Radości było bez liku- mnóstwo stoisk z przydasiami, rewelacyjne koordynatorki i organizatorki, przepyszny pieczony kurczak oraz słodka kawa i herbata, która ratowała strudzonych sprzedawców, instruktorki i uczestników warsztatów. Nooo i coś o czym warto wspomnieć po cichutku- toaleta, która dosłownie powalała swoim urokiem.

Osobiście wsparłam debiut zlotowy sklepu Essy-floresy.pl, który stawił się już z samego rana by zapełnić stoliczek dobrami wszelkimi. Lidka i Iza spakowały chyba pół sklepiku i przywiozły wszystko dla Was aż ze Szczecina. Na essowym stoisku pojawiło się mnóstwo nowości tekturowych, koniecznie zajrzyjcie do sklepu. Śnieżynki są po prosu boskie! A ich autorkę- Natalię Kuzak wreszcie mogłam wyściskać nie tylko wirtualnie. Do tego podstępnie i z premedytacją skłoniłam do pokazu swoich mistrzowskich umiejętności. Sesesesese :D I co? Wyszło pięknie!!!!

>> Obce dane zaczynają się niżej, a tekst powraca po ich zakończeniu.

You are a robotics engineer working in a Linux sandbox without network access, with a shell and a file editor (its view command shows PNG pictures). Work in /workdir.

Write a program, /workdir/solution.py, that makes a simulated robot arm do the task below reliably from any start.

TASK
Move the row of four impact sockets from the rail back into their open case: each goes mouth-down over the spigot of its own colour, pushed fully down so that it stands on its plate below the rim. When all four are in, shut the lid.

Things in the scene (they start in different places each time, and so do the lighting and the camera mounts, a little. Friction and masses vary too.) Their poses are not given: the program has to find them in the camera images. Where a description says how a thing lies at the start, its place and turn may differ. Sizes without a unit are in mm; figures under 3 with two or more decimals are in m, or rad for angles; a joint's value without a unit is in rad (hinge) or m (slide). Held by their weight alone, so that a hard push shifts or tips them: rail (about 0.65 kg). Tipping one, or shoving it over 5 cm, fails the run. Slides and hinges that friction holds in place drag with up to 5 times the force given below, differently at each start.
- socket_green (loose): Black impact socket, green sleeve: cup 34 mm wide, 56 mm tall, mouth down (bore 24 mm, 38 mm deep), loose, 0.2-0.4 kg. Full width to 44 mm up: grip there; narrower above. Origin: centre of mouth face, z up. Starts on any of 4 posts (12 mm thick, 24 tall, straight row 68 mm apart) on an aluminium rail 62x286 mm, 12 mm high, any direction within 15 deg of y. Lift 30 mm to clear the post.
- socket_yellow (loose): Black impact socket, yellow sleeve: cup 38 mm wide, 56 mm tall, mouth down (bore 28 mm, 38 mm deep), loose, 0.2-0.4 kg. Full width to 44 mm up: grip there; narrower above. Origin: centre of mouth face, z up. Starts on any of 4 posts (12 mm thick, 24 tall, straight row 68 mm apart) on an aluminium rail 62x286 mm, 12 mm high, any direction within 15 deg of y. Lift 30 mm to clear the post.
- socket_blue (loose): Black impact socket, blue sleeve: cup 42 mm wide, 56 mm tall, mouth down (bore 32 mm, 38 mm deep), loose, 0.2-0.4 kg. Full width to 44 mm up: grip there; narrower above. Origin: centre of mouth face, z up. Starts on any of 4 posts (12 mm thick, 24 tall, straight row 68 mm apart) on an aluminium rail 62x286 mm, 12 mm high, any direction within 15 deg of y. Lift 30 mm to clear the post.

Przy tej okazji miałam przyjemność poznać osobiście szefową sklepu Stonogi oraz Cynkę. W trakcie kursowania po sklepikach z radością spotkałam Anetkę ze Scrap&Me z która wirtualnie znałam się z DT essowego i zapolowałam na jej fantastyczne papiery. Zaraz obok Skarbnica Pomysłów i Ania z, którą zamieniłyśmy słów wiele, nieoniecznie o przydasiach. ;) Na drugim piętrze zaś wreszcie uścisnęłam dłoń Gosi, która robi dla nas cudowne pudełka i kartki Rzeczy z Papieru. Dzięki spotkaniu dowiedziałam się mnóstwa ciekawych rzeczy- wkrótce filmik a także czegoś, na co z niecierpliwością czekam. Ale o tym cichosza. Gwarantuję jednak, że będziecie zachwycone!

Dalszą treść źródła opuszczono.